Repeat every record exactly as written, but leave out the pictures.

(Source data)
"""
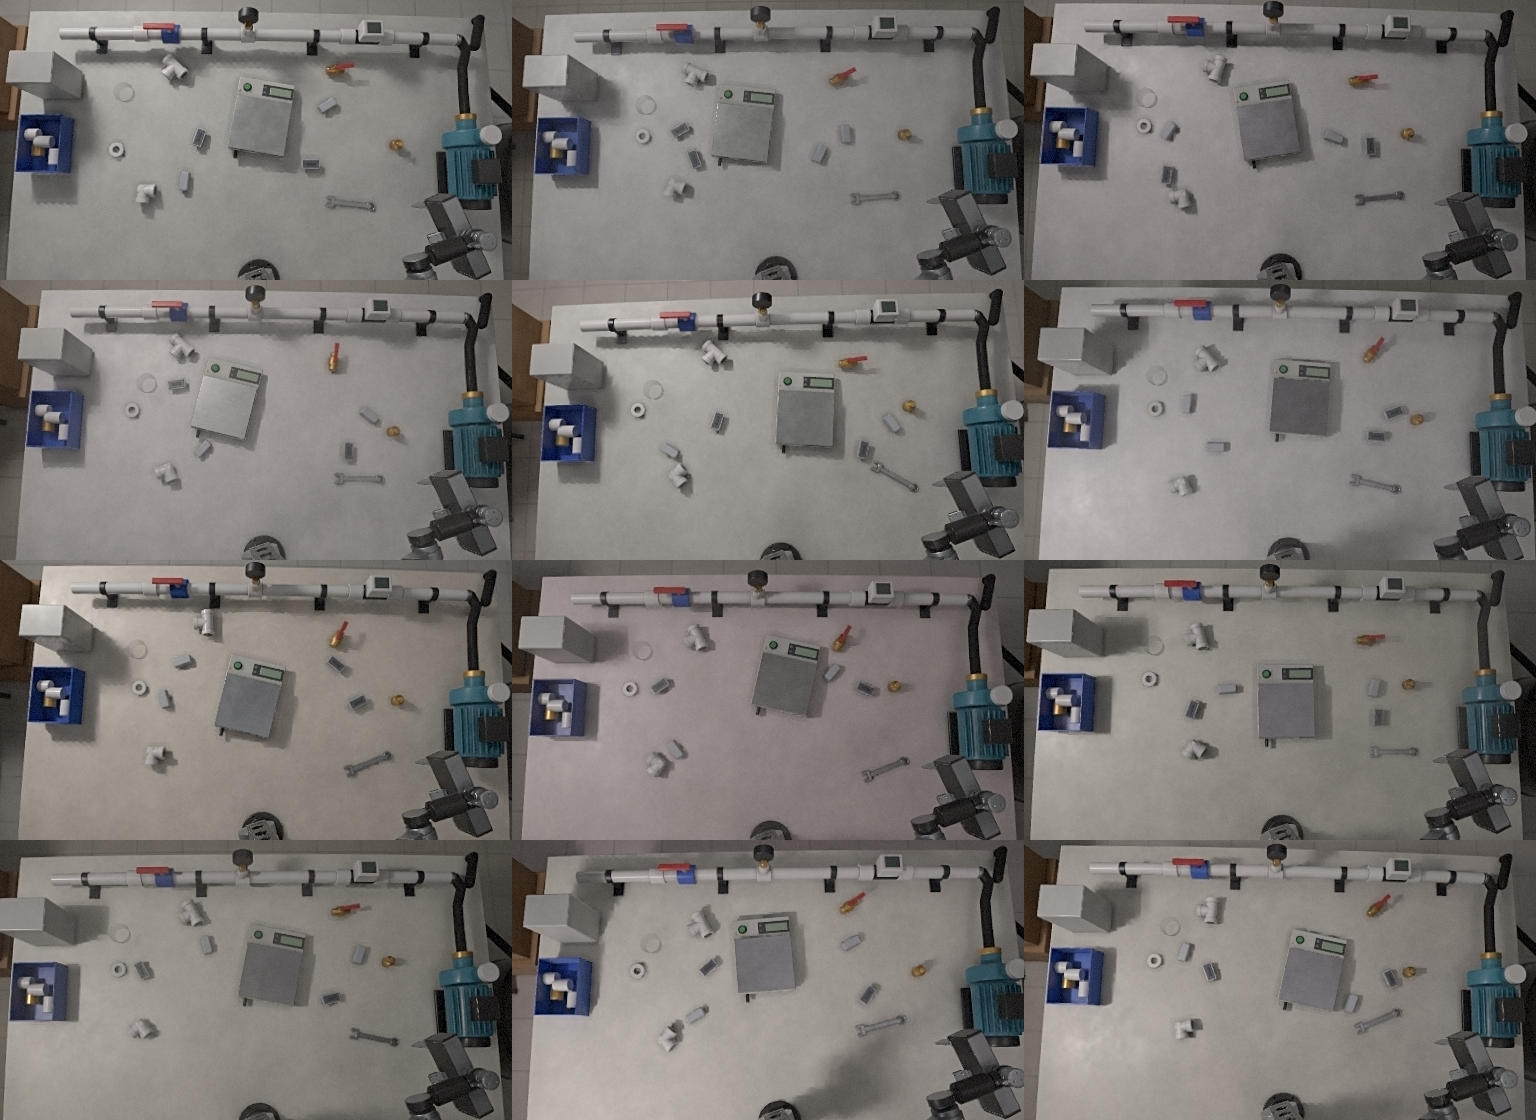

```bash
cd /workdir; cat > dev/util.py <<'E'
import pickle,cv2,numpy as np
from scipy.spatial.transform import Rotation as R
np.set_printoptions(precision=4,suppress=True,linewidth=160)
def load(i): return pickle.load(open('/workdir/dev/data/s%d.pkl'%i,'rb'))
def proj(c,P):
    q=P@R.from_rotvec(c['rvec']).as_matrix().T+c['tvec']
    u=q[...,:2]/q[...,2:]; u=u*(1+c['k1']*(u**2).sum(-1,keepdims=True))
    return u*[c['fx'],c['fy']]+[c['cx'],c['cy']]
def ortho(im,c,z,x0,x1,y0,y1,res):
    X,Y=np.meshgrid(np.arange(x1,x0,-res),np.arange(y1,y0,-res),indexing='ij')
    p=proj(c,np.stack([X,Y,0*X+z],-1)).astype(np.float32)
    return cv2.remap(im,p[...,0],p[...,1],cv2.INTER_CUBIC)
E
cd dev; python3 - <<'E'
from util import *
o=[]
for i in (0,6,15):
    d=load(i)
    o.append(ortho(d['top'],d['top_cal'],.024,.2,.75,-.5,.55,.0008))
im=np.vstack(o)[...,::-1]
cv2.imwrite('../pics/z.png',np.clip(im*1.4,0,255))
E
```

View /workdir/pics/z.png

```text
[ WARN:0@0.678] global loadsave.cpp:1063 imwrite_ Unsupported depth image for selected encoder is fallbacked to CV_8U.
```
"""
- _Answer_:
```bash
cd /workdir; cat > dev/util.py <<'E'
import pickle,cv2,numpy as np
from scipy.spatial.transform import Rotation as R
np.set_printoptions(precision=4,suppress=True,linewidth=160)
def load(i): return pickle.load(open('/workdir/dev/data/s%d.pkl'%i,'rb'))
def proj(c,P):
    q=P@R.from_rotvec(c['rvec']).as_matrix().T+c['tvec']
    u=q[...,:2]/q[...,2:]; u=u*(1+c['k1']*(u**2).sum(-1,keepdims=True))
    return u*[c['fx'],c['fy']]+[c['cx'],c['cy']]
def ortho(im,c,z,x0,x1,y0,y1,res):
    X,Y=np.meshgrid(np.arange(x1,x0,-res),np.arange(y1,y0,-res),indexing='ij')
    p=proj(c,np.stack([X,Y,0*X+z],-1)).astype(np.float32)
    return cv2.remap(im,p[...,0],p[...,1],cv2.INTER_CUBIC)
E
cd dev; python3 - <<'E'
from util import *
o=[]
for i in (0,6,15):
    d=load(i)
    o.append(ortho(d['top'],d['top_cal'],.024,.2,.75,-.5,.55,.0008))
im=np.vstack(o)[...,::-1]
cv2.imwrite('../pics/z.png',np.clip(im*1.4,0,255))
E
```

View /workdir/pics/z.png

```text
[ WARN:0@0.678] global loadsave.cpp:1063 imwrite_ Unsupported depth image for selected encoder is fallbacked to CV_8U.
```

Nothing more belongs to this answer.